Хорст раскрыл объятия. Он не обнимал младшего брата с тех пор, как тот был ребёнком. Они
никогда не были близки, а когда Кабал признался, что ненавидел Хорста, стало ясно почему. Но даже
сейчас, даже в этом месте, кровь, как и раньше, гуще воды.
— Эй! Босс! — из ниоткуда появился Кости. За мгновение, что Хорст переводил взгляд с
Йоханнеса Кабала на мистера Костинза и обратно, его брат испарился — на его месте стоял Кабал,
некромант.
— Что? — бросил Кабал.
— Мне кажется, у нас клиент, — сказал Кости, широко улыбнувшись.
Хорст вздохнул. Момент упущен. До сих пор непринуждённая улыбка и добродушие мистера
Костинза ему даже нравились. До сих пор было очень легко забыть, что он всего лишь частичка Ада,
которую принесли на Землю и одели в шляпу. Эта улыбка изменила всё. Речь шла о том, чтобы
забрать чью-то душу — и это был повод для радости.
— Где?
— В зале с автоматами. Она там просто торчит без дела, да и выглядит очень даже несчастно. У
нас наверняка для неё что-нибудь найдётся.
— В зале с автоматами? В кои-то веки это место оправдало затраты.
Кабал зашагал вперёд, Костинз за ним. Хорст растворился в воздухе и прибыл раньше них.
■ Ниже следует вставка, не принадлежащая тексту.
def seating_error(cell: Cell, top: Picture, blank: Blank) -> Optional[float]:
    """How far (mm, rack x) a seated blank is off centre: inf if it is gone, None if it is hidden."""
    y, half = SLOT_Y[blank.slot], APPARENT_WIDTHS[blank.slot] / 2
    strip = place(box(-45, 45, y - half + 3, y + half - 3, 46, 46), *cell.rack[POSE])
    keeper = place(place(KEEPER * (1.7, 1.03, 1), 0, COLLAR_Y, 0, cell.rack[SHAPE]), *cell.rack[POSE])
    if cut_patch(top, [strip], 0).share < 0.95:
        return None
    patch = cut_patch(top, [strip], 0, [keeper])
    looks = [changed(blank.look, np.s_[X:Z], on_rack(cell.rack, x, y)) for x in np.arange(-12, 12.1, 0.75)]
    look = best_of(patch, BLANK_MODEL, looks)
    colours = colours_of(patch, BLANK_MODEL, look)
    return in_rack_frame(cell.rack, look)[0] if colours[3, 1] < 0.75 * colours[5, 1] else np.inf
Зал игровых автоматов неизменно служил отличной приманкой для людей, жаждущих
избавиться от лишней мелочи, а вот в сборе душ проявлял себя слабо. Сейчас, как и всегда, он был
забит детишками и подростками, что играли в багатель и одноруких бандитов, мерялись силой с
медной рукой, и созерцали жутковатые сценки в механических вертепчиках. Хорст лихорадочно
смотрел по сторонам. Они скоро дойдут, и он потеряет свой шанс увести отсюда потенциальную
жертву. Люди вокруг мешали ему передвигаться на большой скорости, и ему приходилось тактично
проталкиваться через толпу. Он не видел никого, кто бы подходил по описанию, пока орава
подростков не бросила попытки достать мягкую игрушку из автомата и не отошла. Девушка.
Наверное, ей даже двадцати нет. Хорст редко видел, чтобы горе так сильно отпечатывалось на лице.
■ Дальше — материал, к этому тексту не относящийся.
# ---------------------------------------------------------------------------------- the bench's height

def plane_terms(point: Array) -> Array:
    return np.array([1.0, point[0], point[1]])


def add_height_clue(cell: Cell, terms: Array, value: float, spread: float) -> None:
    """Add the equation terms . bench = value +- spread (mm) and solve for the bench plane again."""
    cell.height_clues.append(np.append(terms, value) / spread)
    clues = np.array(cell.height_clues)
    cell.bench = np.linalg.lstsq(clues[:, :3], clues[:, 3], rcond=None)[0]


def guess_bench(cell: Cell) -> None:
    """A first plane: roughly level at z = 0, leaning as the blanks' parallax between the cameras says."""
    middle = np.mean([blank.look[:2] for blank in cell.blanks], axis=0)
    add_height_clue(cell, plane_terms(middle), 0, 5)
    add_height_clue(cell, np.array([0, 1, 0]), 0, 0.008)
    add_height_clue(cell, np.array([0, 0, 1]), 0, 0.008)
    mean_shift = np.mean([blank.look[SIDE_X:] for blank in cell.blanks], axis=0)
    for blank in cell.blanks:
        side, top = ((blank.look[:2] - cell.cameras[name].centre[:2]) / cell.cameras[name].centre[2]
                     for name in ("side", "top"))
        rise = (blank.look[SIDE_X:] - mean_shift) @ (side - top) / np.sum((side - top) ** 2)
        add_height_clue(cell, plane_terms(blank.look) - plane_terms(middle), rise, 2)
Её окружали люди, но не касались её — несчастье было почти что материальным. И ей, должно быть,
казалось, что они умышленно его избегают. Хорст решительно двинулся сквозь толчею.
— Прошу прощения, мадам.
Он стоял рядом с ней. Она подняла взгляд. Столько ночей без сна. Столько ночей в слезах. Он
посмотрел в сторону входа. Видно было, как приближаются его брат и Кости. У него не оставалось
времени на изысканные манеры и даже на то, чтобы зачаровать её и вывести оттуда.
— У вас несчастный вид. Могу я чем-то помочь?
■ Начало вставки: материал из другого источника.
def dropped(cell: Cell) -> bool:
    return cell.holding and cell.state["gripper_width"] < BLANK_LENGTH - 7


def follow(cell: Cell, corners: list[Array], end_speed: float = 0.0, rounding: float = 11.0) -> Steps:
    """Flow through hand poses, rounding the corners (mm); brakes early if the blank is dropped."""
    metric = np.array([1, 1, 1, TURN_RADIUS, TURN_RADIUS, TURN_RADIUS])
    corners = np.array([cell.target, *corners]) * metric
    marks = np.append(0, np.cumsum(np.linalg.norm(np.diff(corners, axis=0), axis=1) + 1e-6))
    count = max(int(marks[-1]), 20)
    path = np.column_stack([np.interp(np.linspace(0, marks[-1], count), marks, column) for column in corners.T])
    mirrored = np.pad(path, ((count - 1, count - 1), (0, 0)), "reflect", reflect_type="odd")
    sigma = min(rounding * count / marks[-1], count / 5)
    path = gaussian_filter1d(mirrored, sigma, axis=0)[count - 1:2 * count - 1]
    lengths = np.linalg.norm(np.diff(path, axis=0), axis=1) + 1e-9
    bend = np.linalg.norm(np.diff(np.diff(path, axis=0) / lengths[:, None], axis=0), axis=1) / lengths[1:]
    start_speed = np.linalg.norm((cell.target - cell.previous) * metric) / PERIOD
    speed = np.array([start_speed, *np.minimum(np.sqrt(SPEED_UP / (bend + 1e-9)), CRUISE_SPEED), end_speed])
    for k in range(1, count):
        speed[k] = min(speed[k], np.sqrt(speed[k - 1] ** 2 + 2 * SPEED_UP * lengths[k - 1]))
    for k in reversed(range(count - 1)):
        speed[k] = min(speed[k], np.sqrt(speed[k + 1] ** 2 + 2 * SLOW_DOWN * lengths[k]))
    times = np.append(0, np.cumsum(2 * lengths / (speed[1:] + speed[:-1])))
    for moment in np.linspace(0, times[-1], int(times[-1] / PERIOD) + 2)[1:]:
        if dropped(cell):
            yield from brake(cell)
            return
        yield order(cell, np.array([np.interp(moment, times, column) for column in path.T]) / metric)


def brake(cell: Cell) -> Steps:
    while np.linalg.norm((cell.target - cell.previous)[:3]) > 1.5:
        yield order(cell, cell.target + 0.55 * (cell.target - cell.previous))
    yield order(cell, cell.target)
Она лишь слабо, неуверенно улыбнулась.
— Меня зовут Хорст Кабал. Я один из владельцев. Невыносимо видеть, как кто-то...
Кабал и Костинз были уже почти у входа.
— Слушай, что стряслось? Может, деньгами помочь? У нас денег полно, не знаем, куда девать.
Дам столько, сколько нужно.
Её улыбка поникла, она растерялась. Времени больше нет. Он наклонился и шепнул ей на ухо:
— Делай, что хочешь, только не поддавайся искушению. Обещаешь?!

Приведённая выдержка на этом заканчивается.